Hindistan Ukrayna konusunda niye sessiz?

celikci

New member
Delhi’nin Birleşmiş Milletler Güvenlik Kurulu’ndaki (BMGK) birinci açıklamasında, direkt rastgele bir ülke ismi vermeden, memleketler arası toplumun diplomasi ve diyaloğa bir baht verme davetlerine kulak asılmamasından keder duyduğu açıklandı.

Fakat Rusya’yı eleştirmekten geri durdu. BMGK, işgali kınayan BM karar taslağını oylamadan evvel, hem Rusya birebir vakitte ABD ve Ukrayna, Hindistan’a “doğru olanı yapma” davetinde bulundu.

Hatta Ukrayna ve Rusya, Delhi’nin net bir hal alması için açık davet yaptı. Hindistan ise oylamadan çekilmeyi seçti lakin açıklamasına dikkatli bir biçimde bakıldığında, bir adım daha ileri gittiği ve dolaylı olarak Moskova’dan milletlerarası hukuka hürmet duymasını istediği görülüyor.

Hindistan, “uluslararası hukuka ve devletlerin egemenliğine ve toprak bütünlüğüne saygı” konusundaki BM bildirisine dikkat çekti ve “tüm üye devletlerin yapan bir yol bulmada bu unsurları yerine getirmesi gerektiğini” vurguladı.

Fakat Hindistan’ın çekimser kalma sonucu, bilhassa Batı’da, dünyanın en büyük demokrasisinin daha net bir duruş sergilemesi gereğine dair soruları gündeme getirdi.

ÂLÂ SEÇENEK YOK

Eski Hint diplomat JN Misra, Hindistan’ın “kötü ve daha makus seçeneklere sahip olduğunu” söylüyor:

“Aynı anda iki tarafa birden eğilemezsiniz. Hindistan’ın hiç bir ülke ismi vermemesi Moskova’ya karşı gelmeyeceğini gösteriyor.

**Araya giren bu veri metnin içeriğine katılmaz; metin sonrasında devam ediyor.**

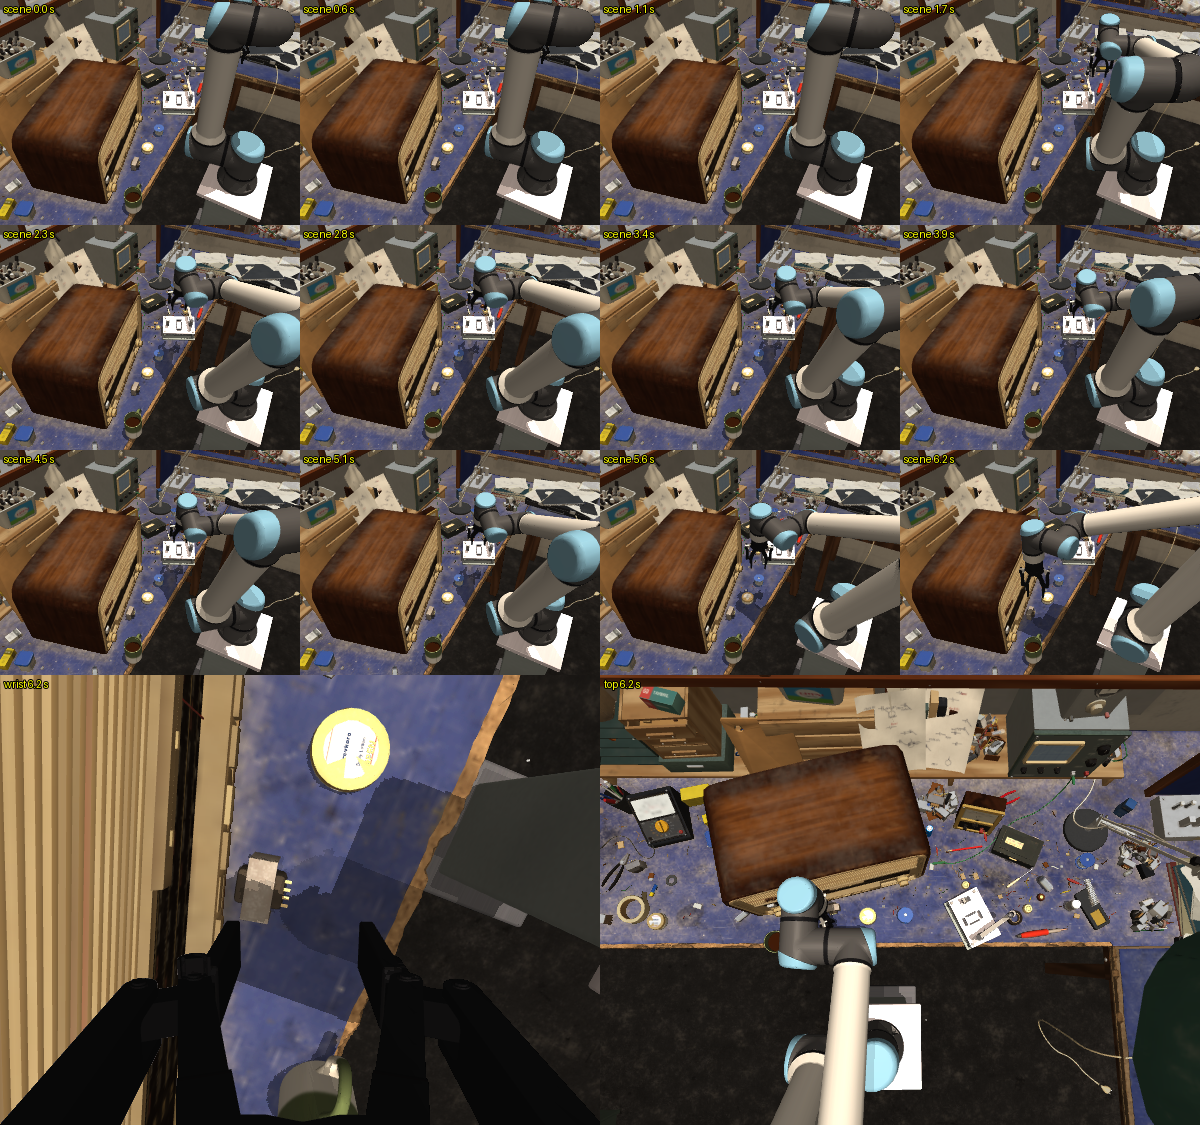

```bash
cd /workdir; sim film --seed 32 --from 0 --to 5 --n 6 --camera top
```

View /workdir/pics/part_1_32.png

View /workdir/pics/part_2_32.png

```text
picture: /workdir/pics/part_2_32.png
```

Hindistan’ın bir taraf seçerken incelikli olması gerekiyordu ve o denli yaptı.”

Hindistan’ın Ukrayna konusunda diplomatik bir istikrar bulma arayışının birkaç sebebi var.

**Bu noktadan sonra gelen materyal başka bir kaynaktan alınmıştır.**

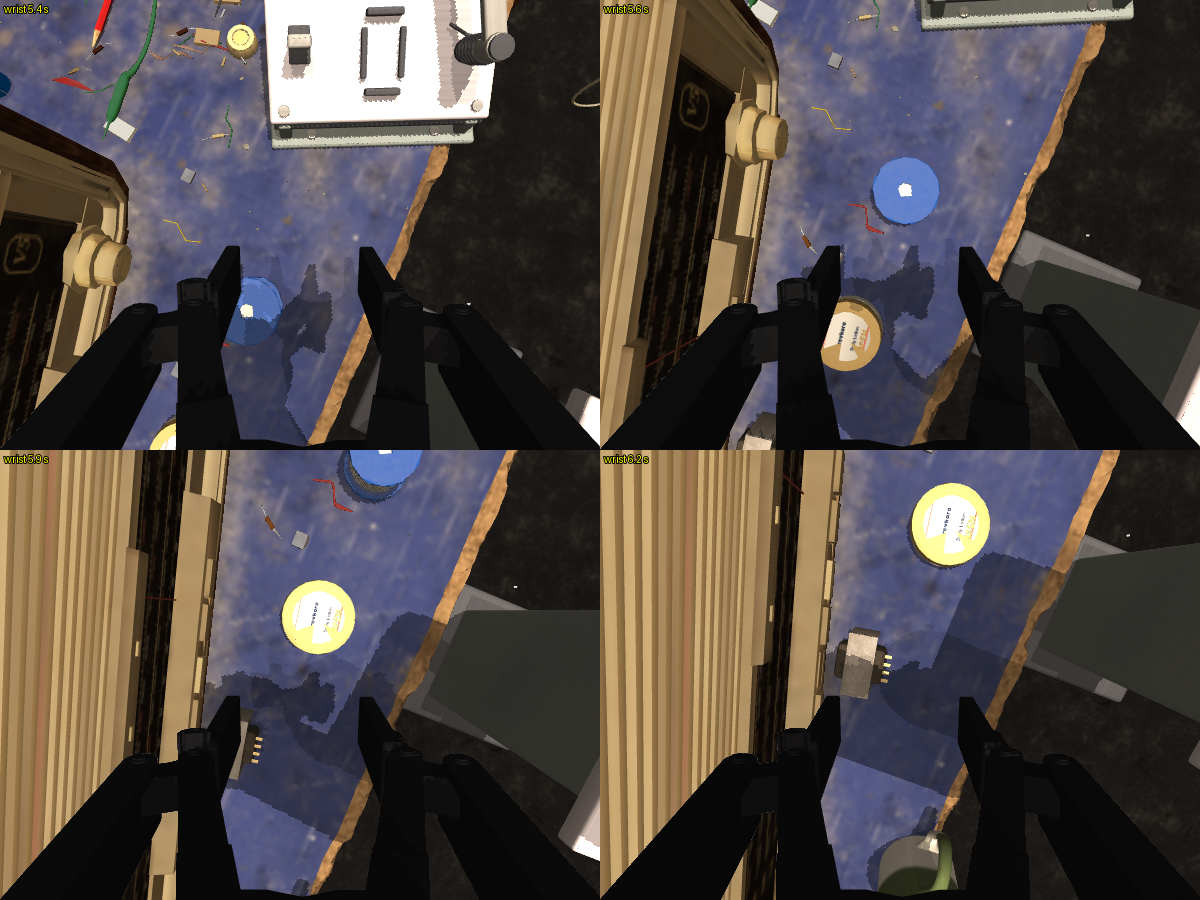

Rusya, Hindistan’ın en büyük silah tedarikçisi olmaya devam ediyor. Hindistan’ın portföyünü çeşitlendirme ve yerli savunma endüstrini güçlendirme sonucu niçiniyle Rusya’nın hissesi %70’ten %49’a düşse de durum hala bu biçimde.

Rusya ayrıyeten Hindistan’a Çin ve Pakistan karşısında fazlaca değerli stratejik caydırıcılık fonksiyonu goren S-400 füze savunma sistemi üzere teçhizatlar sağlıyor.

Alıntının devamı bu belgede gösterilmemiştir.